The school gates
Fiona Snyckers
Modjaji Books
ISBN: 978-1-928433-19-4
Fiona Snyckers is arguably one of South Africa’s most prolific authors. Her novels range from young adult stories, such as the delightful Trinity series, to mysteries and light fiction with an edge, such as The school gates. Then there is her very serious fiction, such as Lacuna*, which gives an alternative point of view from the raped victim of JM Coetzee’s Disgrace. Her work deals with a broad spectrum of subject matter, yet even the apparently light-weight fiction has a serious bite to it.

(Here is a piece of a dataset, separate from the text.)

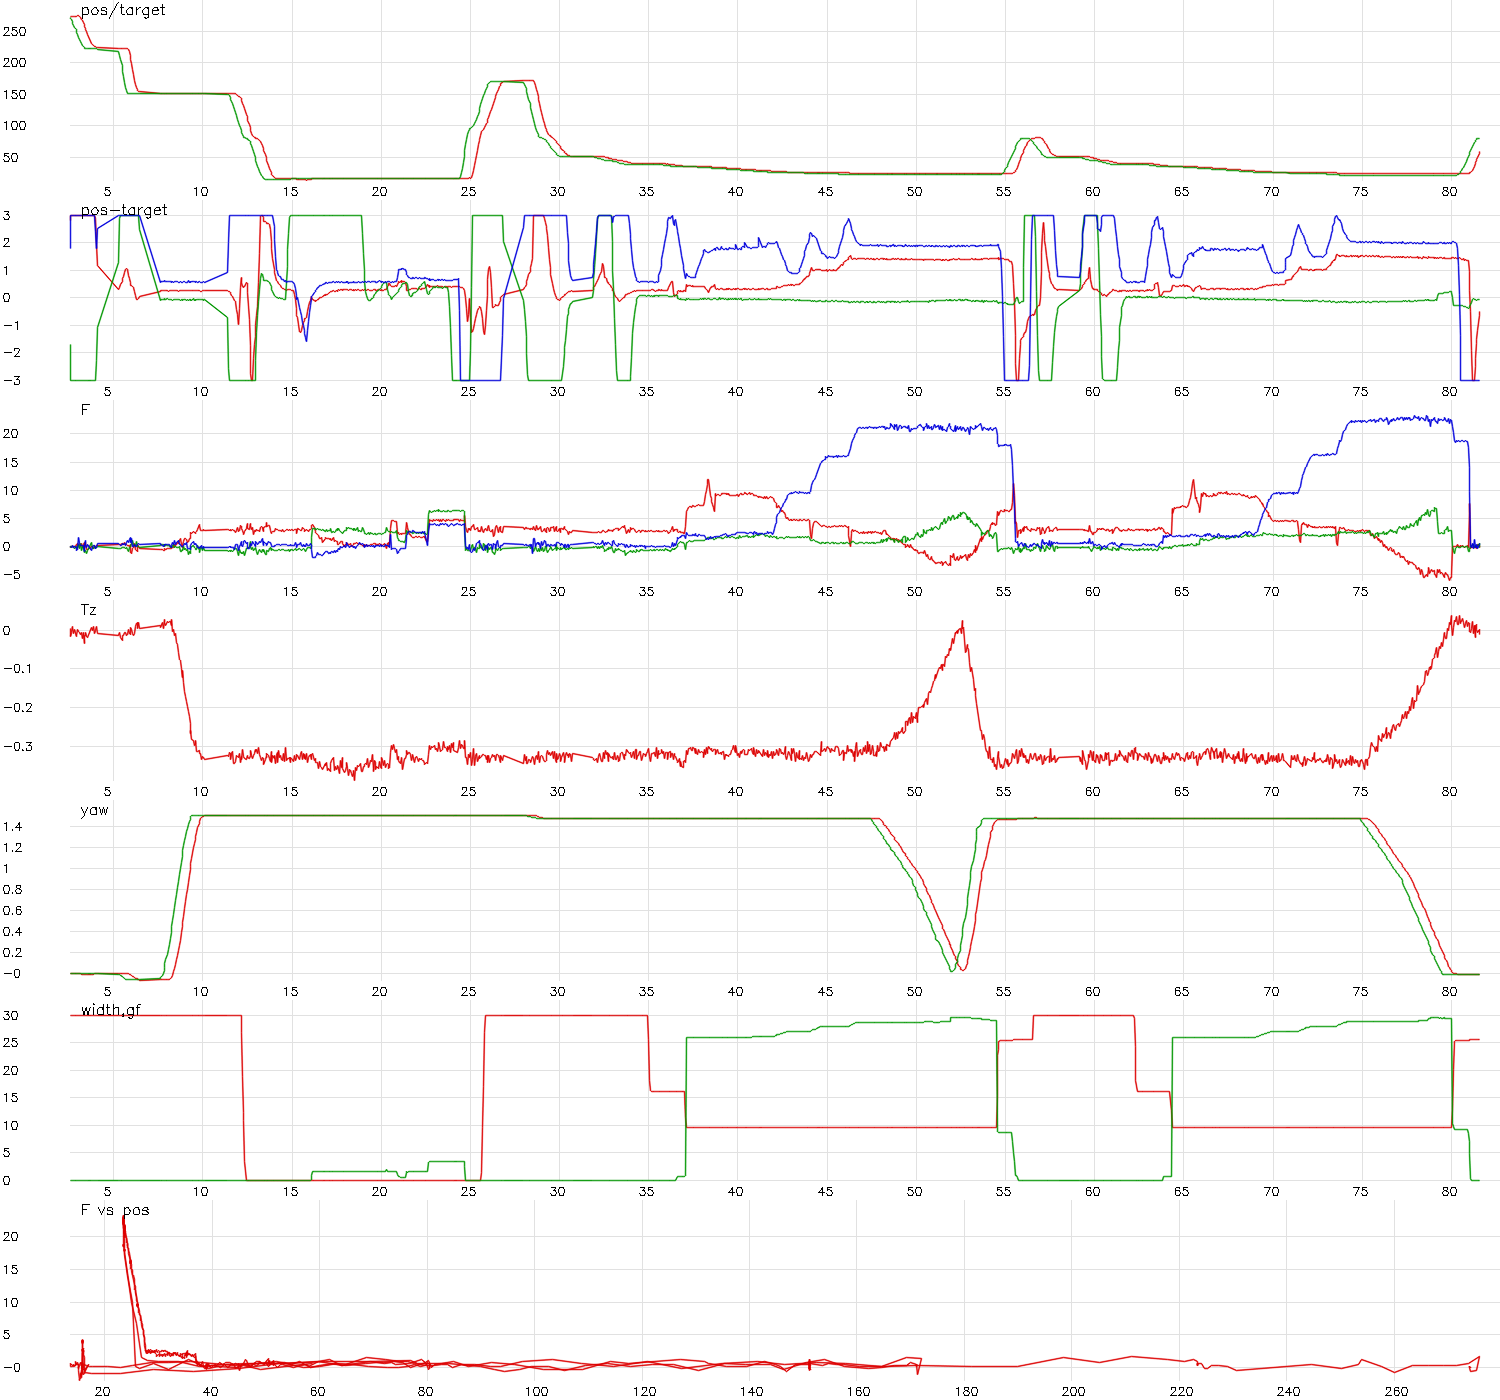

The school gates is a single protagonist novel (what a relief for my tired brain it was to follow just one character’s story, for a change!) which focuses on Ella Burchell, a professional ballerina who has decided to take some time out from the demanding world of professional dancing as a prima ballerina to regain her health. She chooses an apparently peaceful seaside town on the North Coast of KZN to regain her sense of self. It soon becomes obvious that Ella has a serious eating disorder. She developed this to maintain her slimness for her career under the regime of her mentor and former lover, Peter, whose main aim was to keep Ella as skinny as possible, as all ballet dancers are meant to be. Ella is driven to escape to Pineapple Beach after she almost collapses on stage during a performance due to extremely low blood sugar.
In the novel, Snyckers describes Ella’s battles with food unflinchingly and details how early menopause sets in with serious anorexia. Ella is in a chronic stage of the eating disorder and, at Pineapple Beach, goes under the care of Dr Ngcobo, her childhood doctor, who tries to get her healthy again.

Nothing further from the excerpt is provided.